Figure 4: Which of the following best describes CRE&F’s current and future approach to Business Unit Client Relationship Management (CRM) and Portfolio Planning?
Figure 5: How does CRE&F engage with partner functions (e.g., HR, IT, procurement, legal, finance, HSE, etc.)? Please select all that apply.
Figure 6: Which of the following is the dominant organizing principle for the CRE&F organization?
Traditional CRE Organizational Models
- Function-Dominant: A functional approach works best with portfolios with homogeneous property types. Highly efficient, a functional model avoids management duplication and allows for a universal process to be scaled and repeated globally.
- Geography-Dominant: The functional center of excellence (COE) plays a vital role, allowing for regional autonomy while ensuring global consistency in key areas. Many of the largest organizations are organized by geography.
- Asset-Type-Dominant: Less common and less popular than other models, an asset-dominant model is frequently used by plant operators that desire universal outcomes for their portfolios.
- Line-of-Business-Dominant: Less common and less efficient; this model is sometimes used by organizations with distinct departments or service lines that operate independently.
- Hybrid Approach: Allows organizations to globalize and standardize their needs. It is Increasingly employed for major portfolio initiatives with one COE driving the initiative and delivering on the strategy.
The most frequently observed trend is a COE overlay to current operating models—both centralized and decentralized—and a desire to create a consistent experience for hybrid workers, design guidelines, project/change management and brand and culture.

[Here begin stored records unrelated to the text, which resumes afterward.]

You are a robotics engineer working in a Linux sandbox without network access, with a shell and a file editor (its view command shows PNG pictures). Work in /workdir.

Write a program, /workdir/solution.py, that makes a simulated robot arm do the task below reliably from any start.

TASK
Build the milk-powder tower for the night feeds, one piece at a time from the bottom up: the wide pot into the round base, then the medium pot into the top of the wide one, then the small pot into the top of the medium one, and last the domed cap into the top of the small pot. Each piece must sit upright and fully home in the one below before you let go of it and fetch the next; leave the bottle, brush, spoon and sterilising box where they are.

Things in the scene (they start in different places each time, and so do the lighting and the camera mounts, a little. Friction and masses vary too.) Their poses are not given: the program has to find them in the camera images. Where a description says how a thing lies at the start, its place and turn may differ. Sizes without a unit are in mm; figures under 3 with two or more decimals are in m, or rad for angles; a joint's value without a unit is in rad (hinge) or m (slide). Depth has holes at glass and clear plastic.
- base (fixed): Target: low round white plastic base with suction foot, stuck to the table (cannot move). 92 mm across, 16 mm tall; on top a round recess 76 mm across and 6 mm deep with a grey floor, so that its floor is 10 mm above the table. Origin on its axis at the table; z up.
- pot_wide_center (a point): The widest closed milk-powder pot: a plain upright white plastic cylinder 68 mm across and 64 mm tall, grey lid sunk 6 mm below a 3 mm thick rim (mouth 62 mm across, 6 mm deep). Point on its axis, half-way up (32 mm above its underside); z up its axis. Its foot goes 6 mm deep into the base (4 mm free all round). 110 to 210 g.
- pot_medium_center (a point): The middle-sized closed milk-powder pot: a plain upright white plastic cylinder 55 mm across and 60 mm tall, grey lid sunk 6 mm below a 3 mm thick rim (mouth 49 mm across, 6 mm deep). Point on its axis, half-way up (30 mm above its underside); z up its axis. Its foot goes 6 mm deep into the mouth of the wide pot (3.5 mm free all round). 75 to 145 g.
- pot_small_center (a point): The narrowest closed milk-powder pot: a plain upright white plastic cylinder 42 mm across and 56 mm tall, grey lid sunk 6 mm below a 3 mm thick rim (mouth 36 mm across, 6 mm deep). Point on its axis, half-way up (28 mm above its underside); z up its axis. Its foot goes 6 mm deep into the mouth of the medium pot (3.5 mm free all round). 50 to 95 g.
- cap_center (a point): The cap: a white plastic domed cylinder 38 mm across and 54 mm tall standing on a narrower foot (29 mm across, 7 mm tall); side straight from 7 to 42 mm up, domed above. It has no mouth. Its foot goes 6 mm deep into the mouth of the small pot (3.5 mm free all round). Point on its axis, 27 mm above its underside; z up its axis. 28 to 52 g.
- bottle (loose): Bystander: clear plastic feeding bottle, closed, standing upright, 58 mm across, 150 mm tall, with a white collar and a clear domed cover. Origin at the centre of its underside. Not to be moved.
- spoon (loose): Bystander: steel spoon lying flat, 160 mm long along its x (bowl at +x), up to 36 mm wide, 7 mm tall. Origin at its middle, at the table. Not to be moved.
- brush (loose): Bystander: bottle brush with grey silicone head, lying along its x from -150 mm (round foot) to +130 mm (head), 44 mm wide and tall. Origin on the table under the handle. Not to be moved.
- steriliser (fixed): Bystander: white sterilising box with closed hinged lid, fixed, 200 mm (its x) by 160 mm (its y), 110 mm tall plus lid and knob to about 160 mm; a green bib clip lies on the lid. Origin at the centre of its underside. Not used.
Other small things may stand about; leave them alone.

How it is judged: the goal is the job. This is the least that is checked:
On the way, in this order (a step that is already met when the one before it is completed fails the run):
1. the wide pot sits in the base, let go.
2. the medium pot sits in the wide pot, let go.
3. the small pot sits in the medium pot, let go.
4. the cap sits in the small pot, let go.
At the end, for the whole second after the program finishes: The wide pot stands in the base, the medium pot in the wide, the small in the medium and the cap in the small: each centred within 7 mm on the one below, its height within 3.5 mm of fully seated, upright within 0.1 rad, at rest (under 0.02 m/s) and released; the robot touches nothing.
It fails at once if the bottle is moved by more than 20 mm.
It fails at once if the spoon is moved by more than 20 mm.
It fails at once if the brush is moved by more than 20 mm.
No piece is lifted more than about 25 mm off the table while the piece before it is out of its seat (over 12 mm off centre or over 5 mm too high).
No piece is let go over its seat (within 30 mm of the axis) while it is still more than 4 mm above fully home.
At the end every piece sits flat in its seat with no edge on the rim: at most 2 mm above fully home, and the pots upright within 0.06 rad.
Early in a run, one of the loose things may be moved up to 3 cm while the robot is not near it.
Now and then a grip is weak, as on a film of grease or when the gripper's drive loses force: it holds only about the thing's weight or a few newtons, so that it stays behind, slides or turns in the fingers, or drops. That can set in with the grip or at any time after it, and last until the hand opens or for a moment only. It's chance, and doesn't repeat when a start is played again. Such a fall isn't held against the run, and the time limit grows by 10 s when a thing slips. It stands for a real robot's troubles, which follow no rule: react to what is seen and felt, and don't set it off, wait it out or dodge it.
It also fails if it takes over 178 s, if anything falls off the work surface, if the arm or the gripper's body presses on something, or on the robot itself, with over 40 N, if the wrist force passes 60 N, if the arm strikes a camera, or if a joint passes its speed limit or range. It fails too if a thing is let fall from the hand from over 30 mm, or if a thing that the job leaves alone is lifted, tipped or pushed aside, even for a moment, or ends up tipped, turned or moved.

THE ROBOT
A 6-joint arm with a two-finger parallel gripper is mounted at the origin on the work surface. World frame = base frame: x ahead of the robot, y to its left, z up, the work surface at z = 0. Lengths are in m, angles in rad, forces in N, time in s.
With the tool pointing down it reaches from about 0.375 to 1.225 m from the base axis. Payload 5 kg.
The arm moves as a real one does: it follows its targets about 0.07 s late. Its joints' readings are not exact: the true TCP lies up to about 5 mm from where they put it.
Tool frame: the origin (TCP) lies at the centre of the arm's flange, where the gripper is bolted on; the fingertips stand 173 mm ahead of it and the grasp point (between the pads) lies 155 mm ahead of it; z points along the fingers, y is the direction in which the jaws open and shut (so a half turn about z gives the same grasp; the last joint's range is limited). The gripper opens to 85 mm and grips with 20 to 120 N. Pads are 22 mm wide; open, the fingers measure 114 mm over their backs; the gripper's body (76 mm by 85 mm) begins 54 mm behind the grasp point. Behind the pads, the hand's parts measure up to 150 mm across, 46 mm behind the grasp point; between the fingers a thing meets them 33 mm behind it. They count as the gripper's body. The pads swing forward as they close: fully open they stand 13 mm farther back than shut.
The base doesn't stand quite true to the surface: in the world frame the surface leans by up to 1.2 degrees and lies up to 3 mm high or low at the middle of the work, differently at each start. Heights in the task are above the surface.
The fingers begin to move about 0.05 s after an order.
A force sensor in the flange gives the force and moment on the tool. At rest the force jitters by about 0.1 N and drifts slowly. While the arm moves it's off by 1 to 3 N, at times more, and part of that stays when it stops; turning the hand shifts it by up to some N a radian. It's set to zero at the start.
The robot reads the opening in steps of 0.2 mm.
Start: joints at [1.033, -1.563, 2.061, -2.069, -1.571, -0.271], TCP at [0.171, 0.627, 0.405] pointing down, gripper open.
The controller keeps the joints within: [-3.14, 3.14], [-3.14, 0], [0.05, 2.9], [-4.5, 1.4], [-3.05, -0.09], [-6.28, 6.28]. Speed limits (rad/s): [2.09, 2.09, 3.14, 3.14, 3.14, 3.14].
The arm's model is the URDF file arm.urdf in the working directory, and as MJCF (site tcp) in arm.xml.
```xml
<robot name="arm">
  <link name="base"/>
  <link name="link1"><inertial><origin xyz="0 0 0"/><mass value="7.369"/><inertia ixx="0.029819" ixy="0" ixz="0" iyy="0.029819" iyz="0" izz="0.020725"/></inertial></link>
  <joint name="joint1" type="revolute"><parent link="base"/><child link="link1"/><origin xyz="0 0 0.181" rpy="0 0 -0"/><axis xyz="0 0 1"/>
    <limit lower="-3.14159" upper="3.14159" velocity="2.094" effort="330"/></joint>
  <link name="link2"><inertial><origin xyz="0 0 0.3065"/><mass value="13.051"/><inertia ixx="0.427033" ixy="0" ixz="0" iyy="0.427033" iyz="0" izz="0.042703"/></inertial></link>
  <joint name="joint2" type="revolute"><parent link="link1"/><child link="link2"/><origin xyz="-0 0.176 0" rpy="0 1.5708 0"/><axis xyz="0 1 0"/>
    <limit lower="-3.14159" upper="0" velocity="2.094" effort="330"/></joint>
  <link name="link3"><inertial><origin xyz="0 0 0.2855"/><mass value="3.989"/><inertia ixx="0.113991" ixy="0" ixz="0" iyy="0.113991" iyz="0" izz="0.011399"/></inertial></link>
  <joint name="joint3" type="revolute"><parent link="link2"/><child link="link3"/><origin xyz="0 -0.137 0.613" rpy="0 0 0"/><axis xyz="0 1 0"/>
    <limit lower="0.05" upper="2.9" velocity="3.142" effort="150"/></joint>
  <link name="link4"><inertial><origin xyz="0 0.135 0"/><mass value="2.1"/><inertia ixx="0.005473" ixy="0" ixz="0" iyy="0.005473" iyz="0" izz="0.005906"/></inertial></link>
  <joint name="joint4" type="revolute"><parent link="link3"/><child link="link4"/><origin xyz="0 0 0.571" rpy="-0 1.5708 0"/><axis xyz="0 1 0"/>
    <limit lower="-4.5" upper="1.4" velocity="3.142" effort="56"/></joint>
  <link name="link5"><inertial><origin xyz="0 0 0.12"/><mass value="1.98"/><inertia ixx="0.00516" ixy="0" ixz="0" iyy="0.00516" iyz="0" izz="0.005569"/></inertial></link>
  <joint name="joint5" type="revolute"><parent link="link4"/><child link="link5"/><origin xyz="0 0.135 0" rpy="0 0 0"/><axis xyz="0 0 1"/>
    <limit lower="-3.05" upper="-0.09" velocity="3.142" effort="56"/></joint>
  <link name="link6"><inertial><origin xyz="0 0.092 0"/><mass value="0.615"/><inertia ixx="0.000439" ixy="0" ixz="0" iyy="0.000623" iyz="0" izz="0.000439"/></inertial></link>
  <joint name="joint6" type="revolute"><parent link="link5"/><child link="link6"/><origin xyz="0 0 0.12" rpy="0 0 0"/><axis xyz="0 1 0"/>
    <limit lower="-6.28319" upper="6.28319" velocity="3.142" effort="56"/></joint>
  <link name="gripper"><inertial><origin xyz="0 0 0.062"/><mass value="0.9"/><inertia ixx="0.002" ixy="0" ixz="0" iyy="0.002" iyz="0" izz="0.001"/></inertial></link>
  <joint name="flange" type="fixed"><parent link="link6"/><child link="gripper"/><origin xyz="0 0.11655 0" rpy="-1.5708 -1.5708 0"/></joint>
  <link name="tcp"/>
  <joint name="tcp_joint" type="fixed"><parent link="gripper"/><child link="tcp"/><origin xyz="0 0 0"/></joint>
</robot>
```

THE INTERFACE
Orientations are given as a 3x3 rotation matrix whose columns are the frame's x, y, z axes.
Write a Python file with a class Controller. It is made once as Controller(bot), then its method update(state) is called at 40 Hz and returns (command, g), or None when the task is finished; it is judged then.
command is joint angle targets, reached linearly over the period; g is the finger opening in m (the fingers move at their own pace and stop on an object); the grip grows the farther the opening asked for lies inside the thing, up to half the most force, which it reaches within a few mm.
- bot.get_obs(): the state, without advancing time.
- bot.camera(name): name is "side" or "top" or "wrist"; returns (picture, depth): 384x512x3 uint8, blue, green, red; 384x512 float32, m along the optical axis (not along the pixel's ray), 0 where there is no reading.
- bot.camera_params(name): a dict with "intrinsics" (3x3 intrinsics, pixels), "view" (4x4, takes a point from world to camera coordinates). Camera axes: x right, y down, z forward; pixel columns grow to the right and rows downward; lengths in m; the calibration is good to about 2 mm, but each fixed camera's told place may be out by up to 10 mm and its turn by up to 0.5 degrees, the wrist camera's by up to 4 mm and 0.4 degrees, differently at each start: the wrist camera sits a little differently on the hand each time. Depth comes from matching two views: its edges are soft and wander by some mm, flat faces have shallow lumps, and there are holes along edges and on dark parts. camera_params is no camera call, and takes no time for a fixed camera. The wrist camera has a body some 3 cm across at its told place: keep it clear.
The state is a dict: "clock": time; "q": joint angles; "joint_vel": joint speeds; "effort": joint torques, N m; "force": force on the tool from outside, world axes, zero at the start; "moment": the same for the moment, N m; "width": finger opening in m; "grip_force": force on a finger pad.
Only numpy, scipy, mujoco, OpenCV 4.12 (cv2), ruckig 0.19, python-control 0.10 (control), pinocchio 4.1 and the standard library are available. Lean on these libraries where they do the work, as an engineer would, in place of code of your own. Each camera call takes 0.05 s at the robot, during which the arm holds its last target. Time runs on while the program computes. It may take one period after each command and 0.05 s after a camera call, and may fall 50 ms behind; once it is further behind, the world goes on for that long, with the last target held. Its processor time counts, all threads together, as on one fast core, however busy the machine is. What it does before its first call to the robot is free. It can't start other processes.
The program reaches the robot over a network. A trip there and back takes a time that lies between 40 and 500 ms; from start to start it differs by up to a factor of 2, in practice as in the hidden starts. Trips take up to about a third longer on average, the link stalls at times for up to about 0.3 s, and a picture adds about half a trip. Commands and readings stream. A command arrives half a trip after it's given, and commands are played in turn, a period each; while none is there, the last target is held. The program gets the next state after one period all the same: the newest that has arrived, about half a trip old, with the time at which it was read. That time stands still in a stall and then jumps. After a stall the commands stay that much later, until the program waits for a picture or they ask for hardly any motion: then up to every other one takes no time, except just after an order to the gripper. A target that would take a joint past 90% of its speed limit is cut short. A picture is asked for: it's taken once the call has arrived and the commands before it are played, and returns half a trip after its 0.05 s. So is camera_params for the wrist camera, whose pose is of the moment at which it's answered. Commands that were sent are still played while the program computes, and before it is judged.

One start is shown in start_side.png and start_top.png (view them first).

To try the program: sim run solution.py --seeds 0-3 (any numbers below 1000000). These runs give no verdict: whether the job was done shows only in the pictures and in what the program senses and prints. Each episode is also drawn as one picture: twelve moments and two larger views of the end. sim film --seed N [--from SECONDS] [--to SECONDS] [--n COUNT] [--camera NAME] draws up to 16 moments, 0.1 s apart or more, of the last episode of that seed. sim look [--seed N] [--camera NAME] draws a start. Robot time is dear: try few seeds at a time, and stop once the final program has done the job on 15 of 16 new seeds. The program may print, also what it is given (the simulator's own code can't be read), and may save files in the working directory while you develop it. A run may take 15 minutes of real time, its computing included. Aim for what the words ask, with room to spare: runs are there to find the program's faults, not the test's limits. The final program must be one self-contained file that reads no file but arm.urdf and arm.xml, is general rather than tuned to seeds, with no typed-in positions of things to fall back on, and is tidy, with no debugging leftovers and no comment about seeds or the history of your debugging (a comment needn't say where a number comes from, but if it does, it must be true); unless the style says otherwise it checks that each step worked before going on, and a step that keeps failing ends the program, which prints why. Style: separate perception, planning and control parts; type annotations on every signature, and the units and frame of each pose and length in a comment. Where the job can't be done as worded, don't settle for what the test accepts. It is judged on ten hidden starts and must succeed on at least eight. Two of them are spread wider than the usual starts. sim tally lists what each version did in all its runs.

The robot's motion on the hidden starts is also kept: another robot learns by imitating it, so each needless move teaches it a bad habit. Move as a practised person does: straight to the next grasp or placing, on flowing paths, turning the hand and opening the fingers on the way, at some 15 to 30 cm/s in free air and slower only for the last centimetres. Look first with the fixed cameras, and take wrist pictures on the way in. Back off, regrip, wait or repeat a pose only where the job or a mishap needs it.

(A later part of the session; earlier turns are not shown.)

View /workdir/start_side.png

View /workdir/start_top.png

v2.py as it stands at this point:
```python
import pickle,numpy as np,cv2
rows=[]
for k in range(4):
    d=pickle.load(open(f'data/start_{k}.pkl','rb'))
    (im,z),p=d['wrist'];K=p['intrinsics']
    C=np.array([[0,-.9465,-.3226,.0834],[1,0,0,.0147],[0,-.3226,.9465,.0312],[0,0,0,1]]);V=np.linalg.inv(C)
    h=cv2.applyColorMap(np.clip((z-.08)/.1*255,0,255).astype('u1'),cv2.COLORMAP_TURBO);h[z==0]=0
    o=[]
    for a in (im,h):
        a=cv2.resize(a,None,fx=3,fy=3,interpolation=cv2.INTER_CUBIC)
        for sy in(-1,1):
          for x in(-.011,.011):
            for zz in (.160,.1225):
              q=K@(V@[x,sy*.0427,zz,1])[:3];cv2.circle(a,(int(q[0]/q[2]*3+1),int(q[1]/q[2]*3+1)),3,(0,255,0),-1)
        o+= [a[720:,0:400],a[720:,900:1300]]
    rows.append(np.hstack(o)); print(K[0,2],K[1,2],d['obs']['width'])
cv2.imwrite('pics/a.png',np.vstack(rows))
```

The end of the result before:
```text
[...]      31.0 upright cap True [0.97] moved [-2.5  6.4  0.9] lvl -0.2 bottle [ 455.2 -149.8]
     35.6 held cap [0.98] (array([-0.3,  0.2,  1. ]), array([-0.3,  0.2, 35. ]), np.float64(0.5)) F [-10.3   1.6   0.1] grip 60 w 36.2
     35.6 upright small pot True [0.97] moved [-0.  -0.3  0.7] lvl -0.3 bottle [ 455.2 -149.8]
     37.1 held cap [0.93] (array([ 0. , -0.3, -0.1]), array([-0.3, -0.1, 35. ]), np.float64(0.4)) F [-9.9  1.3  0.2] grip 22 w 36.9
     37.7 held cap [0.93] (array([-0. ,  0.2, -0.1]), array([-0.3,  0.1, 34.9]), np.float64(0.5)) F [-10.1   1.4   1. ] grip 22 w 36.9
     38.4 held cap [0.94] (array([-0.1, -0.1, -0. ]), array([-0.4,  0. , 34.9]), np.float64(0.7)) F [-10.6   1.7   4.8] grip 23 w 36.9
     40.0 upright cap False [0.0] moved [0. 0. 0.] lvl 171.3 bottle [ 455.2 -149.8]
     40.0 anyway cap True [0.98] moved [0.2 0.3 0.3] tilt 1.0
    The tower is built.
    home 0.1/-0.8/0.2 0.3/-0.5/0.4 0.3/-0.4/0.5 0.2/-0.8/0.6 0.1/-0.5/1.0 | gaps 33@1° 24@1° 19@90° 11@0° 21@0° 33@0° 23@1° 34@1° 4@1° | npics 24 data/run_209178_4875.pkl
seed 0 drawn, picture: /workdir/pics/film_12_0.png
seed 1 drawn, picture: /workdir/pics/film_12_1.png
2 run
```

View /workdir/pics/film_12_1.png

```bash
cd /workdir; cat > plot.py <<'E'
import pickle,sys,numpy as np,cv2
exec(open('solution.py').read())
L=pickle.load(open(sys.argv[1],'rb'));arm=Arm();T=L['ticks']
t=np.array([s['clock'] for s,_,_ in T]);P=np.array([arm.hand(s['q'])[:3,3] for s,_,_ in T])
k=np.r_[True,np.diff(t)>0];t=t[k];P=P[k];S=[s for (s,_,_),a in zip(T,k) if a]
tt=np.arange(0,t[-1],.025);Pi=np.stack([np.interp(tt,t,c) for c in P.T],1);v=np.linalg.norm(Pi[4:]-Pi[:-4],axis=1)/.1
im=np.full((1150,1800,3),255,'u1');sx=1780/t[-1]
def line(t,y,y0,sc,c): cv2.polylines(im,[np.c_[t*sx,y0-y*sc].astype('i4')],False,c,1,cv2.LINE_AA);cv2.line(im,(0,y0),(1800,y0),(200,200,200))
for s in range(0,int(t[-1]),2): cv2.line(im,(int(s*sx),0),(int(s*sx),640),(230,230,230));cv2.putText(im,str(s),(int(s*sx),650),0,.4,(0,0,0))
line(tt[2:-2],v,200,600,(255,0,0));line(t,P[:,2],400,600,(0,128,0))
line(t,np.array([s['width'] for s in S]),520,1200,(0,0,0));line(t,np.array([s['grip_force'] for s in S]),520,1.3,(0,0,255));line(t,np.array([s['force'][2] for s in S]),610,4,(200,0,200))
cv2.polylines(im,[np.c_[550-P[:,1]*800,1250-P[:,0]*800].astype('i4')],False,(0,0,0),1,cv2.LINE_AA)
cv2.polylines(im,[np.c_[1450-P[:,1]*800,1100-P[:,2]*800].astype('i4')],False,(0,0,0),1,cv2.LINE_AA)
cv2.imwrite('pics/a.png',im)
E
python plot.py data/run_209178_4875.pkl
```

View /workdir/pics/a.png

Figure 7: Which of the following best reflects CRE&F’s management structure?
Getting Started: Driving the Case for Change With a Clear Call to Action
Far too often, teams start their organizational design journey by adjusting an organizational chart. This approach rarely yields effective results. There should be a case for change—transforming your organizational design must begin with a purpose and drivers, which will determine capabilities, roles and how work gets done between teams. From here, the structure will naturally follow. CRE leaders embarking on an organizational design journey must recognize the areas they can influence and that moving just two or three of these levers can have a significant impact.
CRE Change Levers
- Purpose and Value of CRE: Defining the why, for value to the business is now a priority.
- Succession Strategy: Proactively build the next generation of leaders by upskilling current employees or hiring people from non-traditional CRE backgrounds, e.g., management consulting and technology.

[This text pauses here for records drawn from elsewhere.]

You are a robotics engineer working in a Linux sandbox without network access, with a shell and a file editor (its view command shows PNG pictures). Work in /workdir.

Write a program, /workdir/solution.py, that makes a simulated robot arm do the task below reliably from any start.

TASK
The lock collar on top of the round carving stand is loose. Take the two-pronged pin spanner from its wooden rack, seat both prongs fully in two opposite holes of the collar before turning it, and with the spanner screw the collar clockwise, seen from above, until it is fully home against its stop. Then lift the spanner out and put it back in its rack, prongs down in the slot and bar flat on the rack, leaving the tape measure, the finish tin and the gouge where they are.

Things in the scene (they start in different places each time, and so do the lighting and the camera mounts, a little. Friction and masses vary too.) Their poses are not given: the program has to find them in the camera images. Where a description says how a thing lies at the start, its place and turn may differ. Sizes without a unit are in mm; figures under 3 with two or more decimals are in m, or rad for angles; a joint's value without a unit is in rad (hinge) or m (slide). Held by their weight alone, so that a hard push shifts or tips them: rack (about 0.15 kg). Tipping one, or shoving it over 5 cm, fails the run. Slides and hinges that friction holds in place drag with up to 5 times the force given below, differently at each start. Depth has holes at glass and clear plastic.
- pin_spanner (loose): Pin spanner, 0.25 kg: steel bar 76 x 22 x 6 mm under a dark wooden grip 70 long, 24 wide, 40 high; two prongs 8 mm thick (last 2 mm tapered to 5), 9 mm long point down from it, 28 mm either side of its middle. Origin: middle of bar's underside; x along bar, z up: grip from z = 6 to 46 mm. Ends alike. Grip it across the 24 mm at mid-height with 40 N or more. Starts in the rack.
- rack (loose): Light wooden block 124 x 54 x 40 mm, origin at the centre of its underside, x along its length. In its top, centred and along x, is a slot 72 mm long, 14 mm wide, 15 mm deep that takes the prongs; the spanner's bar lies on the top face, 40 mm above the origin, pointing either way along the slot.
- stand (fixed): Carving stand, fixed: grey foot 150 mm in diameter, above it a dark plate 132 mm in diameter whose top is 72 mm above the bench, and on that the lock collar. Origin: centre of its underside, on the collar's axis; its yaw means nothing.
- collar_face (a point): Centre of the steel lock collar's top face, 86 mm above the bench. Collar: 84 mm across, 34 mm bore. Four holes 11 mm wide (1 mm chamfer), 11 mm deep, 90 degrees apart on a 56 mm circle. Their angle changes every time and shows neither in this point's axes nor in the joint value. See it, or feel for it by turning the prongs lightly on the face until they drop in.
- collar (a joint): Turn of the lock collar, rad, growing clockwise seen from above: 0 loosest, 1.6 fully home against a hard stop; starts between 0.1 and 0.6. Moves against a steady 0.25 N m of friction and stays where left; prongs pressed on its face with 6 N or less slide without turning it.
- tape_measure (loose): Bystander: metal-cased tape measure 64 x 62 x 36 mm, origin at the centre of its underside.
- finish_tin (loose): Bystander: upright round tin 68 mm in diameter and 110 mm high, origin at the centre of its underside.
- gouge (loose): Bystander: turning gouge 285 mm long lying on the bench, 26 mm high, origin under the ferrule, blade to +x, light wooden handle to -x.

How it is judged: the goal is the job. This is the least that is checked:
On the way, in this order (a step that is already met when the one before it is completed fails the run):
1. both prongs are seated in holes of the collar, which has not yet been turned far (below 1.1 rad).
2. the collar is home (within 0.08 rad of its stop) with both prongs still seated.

- Customer Relationship Management (CRM): Yesterday's CRM demands new competencies for future CRE functions.
- Governance: Drive the conversation through strategic levers like data, process and decision rights.
- Alignment and Performance: New ways to measure effectiveness with the business.
- Capabilities: Teams must continually evolve and adapt to meet current and future needs, e.g., influence and change management.
Regardless of how well an organization is designed, leaders must secure buy-in from key stakeholders along the way to achieve their expected outcomes. Lasting transformational success requires aligning organizational behaviors with evolving strategic objectives along with a thoughtful, purposeful change management program tied to the drivers of organizational behavior.
Empowering people and organizations to deliver the best results for their customers is the endgame, and success can only happen with the right space to support it. CRE leaders are ideally positioned to align people, process and portfolio in a radically changed work model.